No Beans Chili Cheese Dip
Prep Time: 20 minutes
Cook Time: 25 minutes
Total Time: 45 minutes
- 16 ounces cream cheese, softened
- 1 cup sour cream
- 3 cups tomato sauce
- 3 cups vegetarian crumbles
- 1 packet Old El Paso Chili Seasoning Mix
- 2 cups old cheddar cheese, grated
Start by preheating your oven to 350 degrees.
Place the Yves into a large skillet and on medium-high heat, heat through for 5 minutes. (If you are using ground beef, sauté until cooked and drain the fat.)
Add the chili seasoning mix and the tomato sauce to the Yves and stir well to incorporate. Set aside.

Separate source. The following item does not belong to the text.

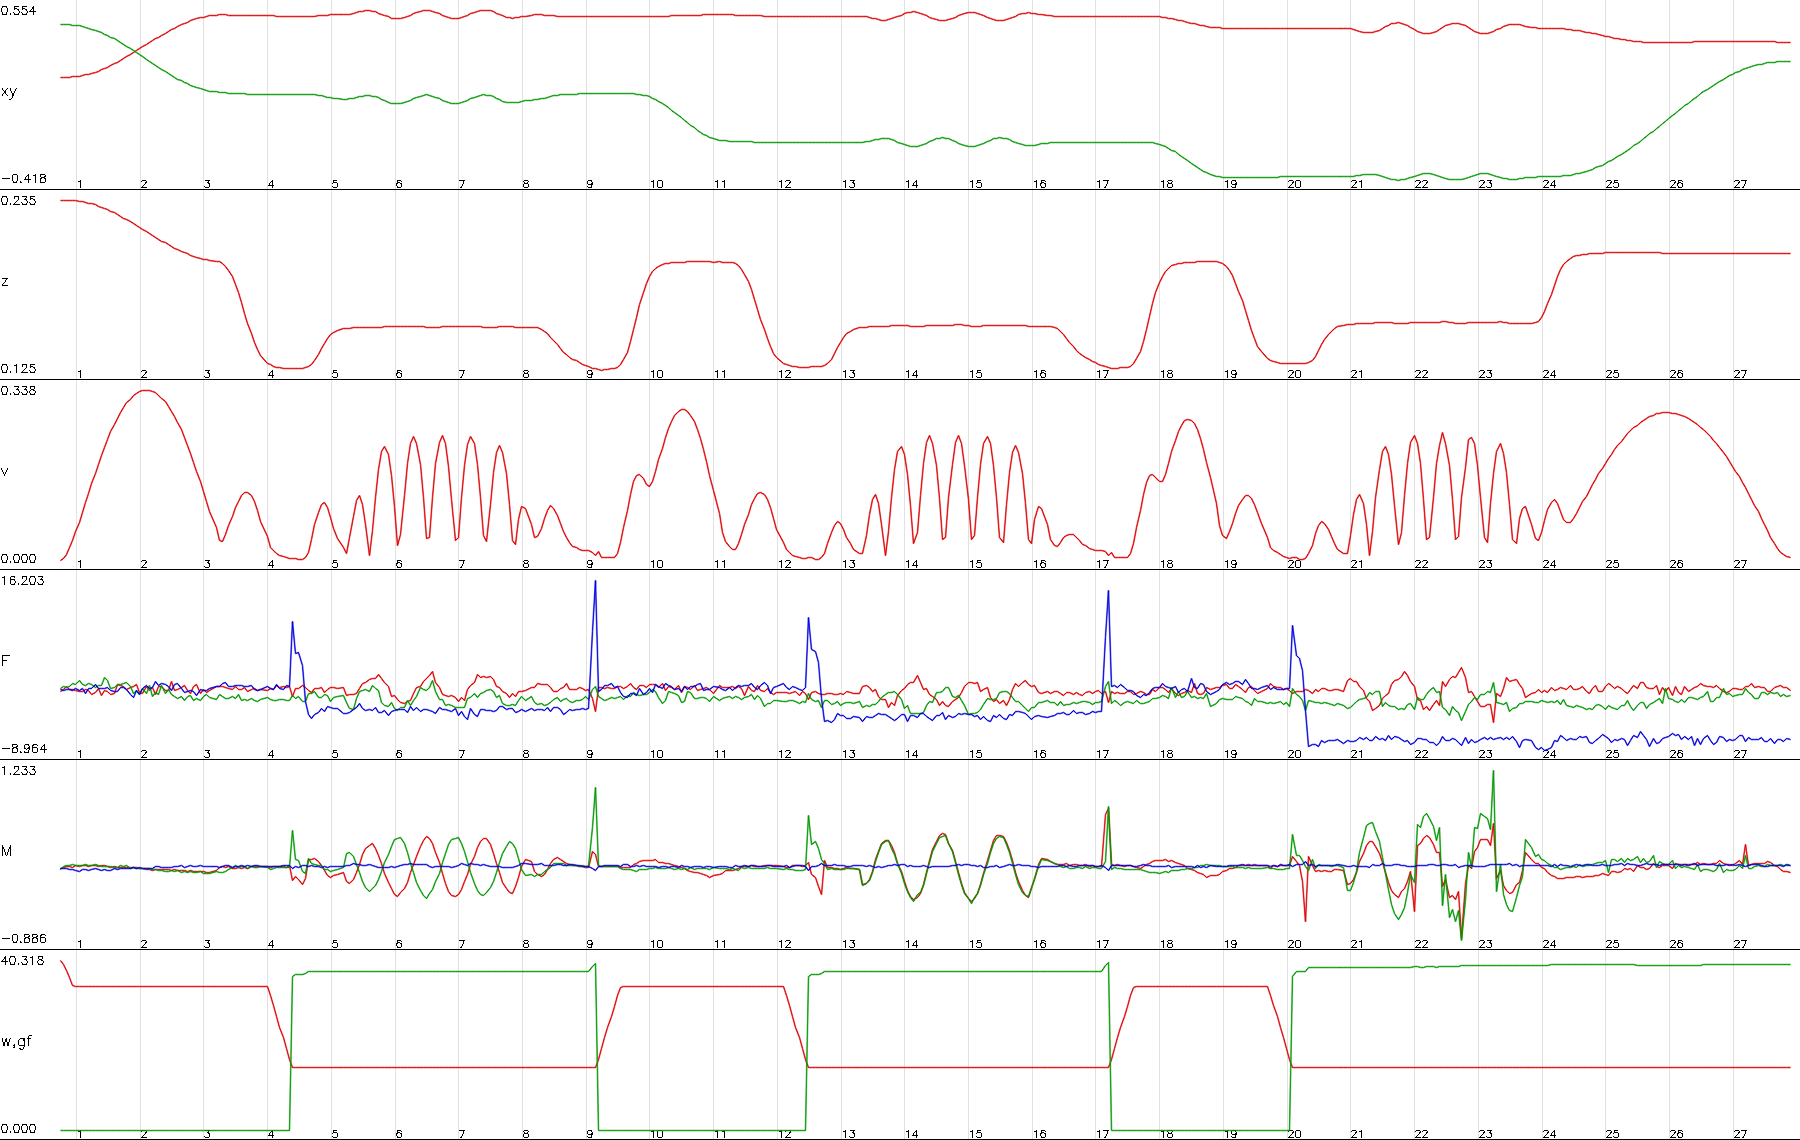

Using your hand-held mixer, cream the cream cheese until smooth. Add the sour cream and mix together.
Spread the cream cheese mixture evenly in the bottom of a baking dish.
Top the cream cheese mixture with the Yves mixture. Spread evenly.
Lastly, top with the shredded cheese and bake for 25 minutes or until cheese is melted very well. If you like extra bubbly cheese, turn on your oven's broiler for the last 2 minutes. Keep a close eye on the cheese so that it doesn't burn.
Serve piping hot with your favourite nachos!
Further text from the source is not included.